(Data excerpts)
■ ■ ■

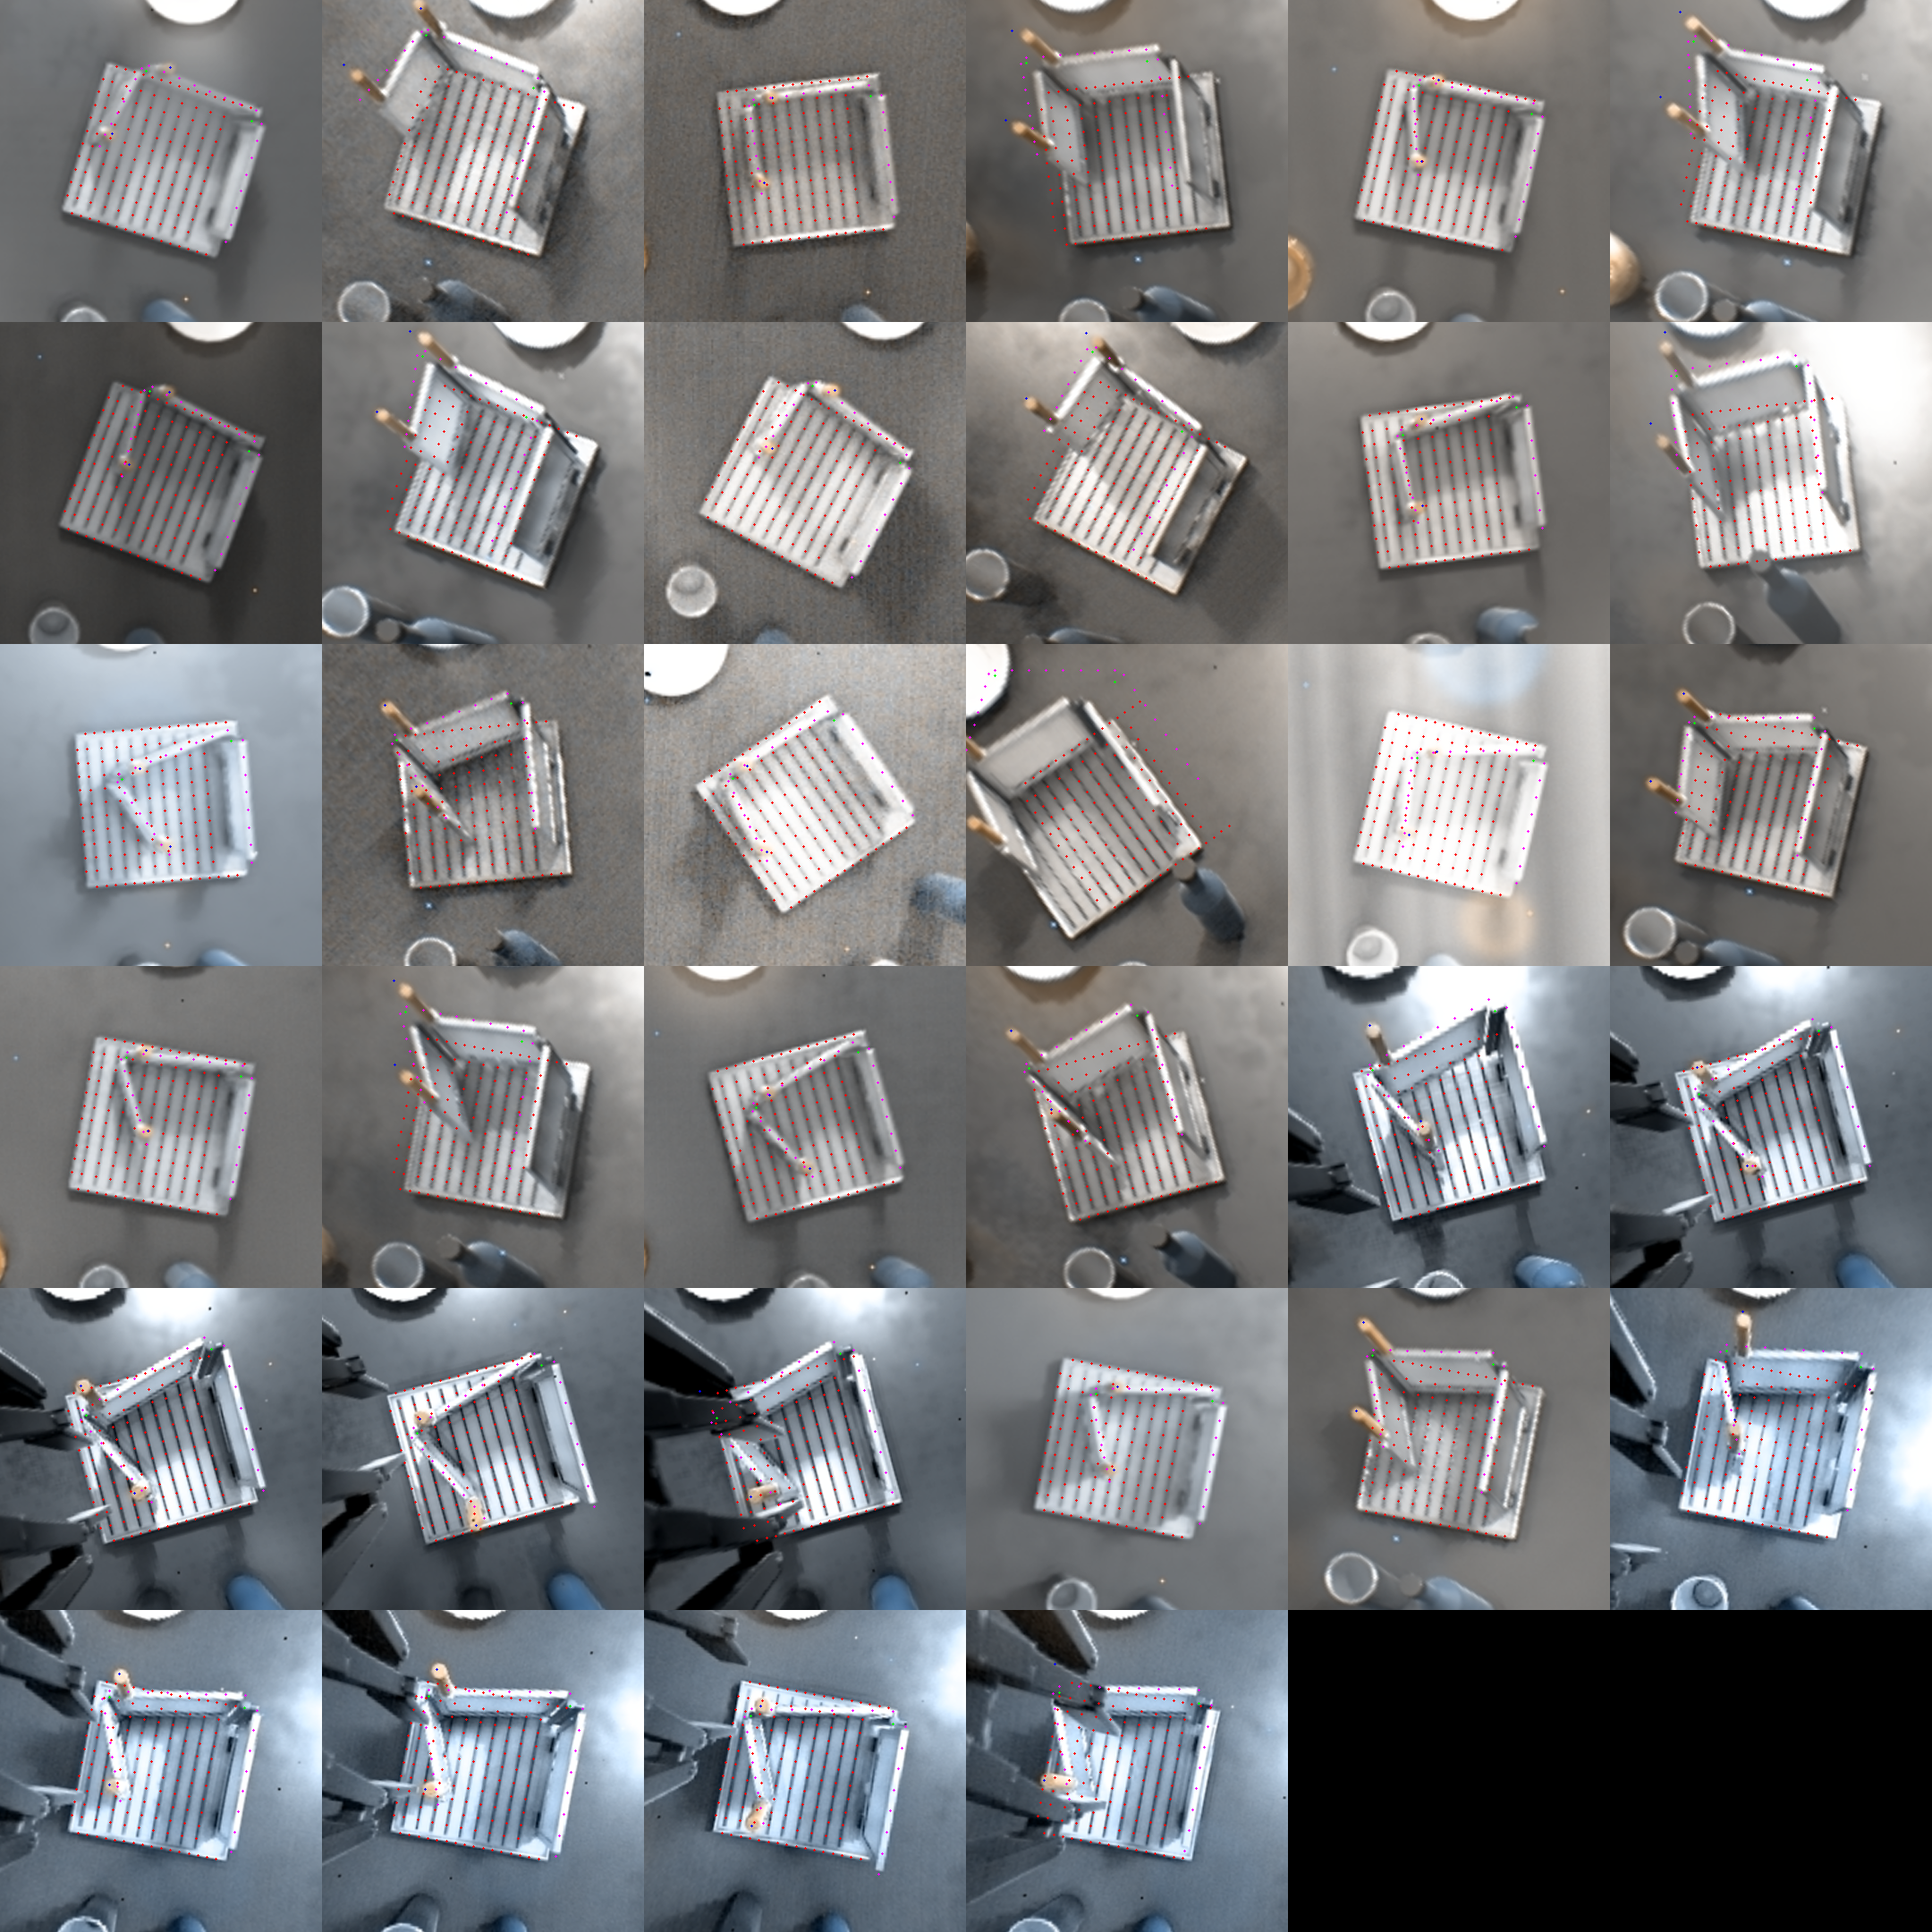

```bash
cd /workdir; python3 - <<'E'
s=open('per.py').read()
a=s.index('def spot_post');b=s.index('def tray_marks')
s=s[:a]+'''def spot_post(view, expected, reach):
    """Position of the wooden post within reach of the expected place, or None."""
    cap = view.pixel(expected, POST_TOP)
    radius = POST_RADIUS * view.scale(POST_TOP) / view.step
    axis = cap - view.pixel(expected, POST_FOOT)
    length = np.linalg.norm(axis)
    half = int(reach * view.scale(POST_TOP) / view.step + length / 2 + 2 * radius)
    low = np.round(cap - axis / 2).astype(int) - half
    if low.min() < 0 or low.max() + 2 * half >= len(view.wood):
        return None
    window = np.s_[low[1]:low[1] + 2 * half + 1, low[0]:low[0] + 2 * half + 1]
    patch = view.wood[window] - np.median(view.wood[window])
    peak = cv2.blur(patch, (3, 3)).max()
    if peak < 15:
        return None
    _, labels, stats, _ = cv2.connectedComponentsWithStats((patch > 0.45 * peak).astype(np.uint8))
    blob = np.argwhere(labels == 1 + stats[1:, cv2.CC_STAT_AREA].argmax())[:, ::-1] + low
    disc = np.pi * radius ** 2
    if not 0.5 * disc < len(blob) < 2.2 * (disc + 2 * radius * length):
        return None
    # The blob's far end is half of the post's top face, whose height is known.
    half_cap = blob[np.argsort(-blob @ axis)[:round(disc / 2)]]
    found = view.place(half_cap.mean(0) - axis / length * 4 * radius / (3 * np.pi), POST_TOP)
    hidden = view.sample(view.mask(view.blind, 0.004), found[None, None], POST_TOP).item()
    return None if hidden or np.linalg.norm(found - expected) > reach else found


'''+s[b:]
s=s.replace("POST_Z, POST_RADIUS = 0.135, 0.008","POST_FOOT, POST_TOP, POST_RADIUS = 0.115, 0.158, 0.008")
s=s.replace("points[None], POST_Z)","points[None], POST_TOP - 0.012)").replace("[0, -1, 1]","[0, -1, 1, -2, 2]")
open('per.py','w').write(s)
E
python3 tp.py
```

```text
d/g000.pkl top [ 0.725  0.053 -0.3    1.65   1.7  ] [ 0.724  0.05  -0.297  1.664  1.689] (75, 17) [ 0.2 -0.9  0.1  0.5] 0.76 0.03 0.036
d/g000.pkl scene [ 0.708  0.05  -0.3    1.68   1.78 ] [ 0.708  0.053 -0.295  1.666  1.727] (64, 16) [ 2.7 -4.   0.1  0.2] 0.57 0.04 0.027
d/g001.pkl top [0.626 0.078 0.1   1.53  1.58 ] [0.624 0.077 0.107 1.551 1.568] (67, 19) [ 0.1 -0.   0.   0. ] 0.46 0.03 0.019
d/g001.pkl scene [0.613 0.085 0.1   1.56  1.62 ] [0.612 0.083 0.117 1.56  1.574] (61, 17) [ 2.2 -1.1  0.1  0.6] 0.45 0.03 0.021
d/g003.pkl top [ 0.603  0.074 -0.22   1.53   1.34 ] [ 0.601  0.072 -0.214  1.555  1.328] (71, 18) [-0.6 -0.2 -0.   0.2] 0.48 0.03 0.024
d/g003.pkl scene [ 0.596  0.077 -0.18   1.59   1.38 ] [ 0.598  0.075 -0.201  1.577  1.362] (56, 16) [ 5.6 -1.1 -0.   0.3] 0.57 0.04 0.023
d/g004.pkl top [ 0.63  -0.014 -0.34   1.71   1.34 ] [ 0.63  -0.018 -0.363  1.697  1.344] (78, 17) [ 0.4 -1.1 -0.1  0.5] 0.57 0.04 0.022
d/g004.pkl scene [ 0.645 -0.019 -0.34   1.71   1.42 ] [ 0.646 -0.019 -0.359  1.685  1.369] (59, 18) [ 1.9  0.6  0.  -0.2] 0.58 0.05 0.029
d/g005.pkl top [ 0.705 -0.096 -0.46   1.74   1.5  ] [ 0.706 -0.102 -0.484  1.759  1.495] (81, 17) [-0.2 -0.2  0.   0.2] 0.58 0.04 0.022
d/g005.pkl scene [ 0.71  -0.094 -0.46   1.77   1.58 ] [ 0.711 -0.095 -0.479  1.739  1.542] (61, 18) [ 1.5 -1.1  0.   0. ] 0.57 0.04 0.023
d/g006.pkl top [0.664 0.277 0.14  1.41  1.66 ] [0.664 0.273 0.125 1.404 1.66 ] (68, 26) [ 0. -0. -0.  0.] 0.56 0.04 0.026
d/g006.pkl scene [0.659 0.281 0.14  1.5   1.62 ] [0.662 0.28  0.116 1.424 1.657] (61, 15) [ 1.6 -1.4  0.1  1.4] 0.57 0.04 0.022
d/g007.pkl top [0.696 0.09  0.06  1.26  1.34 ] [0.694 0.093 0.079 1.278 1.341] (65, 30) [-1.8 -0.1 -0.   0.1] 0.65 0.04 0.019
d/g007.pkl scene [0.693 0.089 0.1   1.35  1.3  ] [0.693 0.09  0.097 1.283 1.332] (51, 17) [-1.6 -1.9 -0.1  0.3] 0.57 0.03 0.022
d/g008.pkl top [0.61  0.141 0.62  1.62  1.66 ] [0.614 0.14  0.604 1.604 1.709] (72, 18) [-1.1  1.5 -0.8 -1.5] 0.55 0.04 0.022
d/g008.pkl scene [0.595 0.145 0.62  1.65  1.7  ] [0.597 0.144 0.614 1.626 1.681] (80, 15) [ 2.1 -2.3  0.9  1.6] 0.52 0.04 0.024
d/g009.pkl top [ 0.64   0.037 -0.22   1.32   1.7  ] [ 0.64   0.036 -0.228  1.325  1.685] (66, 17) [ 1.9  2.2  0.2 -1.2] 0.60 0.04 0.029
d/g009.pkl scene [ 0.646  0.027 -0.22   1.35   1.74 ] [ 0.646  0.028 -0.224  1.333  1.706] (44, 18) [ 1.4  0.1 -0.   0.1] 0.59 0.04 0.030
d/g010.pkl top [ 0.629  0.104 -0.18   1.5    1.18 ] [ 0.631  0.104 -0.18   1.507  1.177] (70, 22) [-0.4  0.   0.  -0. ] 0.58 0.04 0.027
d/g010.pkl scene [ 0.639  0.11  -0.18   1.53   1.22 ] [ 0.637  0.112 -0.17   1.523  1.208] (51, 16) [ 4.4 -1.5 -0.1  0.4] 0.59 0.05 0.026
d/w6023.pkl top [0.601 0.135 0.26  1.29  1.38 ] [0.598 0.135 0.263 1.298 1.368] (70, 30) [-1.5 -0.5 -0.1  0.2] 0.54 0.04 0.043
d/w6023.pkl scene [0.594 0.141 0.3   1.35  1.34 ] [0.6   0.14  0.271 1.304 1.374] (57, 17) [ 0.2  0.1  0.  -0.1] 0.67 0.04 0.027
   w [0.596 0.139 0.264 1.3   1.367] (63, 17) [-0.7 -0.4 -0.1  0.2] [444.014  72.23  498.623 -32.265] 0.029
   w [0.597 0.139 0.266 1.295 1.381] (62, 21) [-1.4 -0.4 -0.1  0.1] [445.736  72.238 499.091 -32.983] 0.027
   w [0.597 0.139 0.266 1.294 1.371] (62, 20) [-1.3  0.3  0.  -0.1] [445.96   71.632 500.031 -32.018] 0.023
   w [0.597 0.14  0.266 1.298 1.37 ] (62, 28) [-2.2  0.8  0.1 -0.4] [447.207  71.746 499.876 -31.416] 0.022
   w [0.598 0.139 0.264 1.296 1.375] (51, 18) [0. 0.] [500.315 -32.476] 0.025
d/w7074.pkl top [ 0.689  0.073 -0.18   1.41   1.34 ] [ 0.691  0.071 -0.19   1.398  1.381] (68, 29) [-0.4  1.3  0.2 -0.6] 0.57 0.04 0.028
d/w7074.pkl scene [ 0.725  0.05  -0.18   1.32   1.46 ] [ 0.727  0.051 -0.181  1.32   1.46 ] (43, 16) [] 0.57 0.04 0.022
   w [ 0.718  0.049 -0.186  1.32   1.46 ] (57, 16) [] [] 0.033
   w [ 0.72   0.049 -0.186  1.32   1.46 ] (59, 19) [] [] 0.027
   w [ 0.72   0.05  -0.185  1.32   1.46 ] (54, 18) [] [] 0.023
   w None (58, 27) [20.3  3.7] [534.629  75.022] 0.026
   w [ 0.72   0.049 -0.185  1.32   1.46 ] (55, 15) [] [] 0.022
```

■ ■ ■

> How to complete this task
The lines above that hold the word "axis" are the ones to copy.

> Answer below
    axis = cap - view.pixel(expected, POST_FOOT)
    length = np.linalg.norm(axis)
    low = np.round(cap - axis / 2).astype(int) - half
    half_cap = blob[np.argsort(-blob @ axis)[:round(disc / 2)]]
    found = view.place(half_cap.mean(0) - axis / length * 4 * radius / (3 * np.pi), POST_TOP)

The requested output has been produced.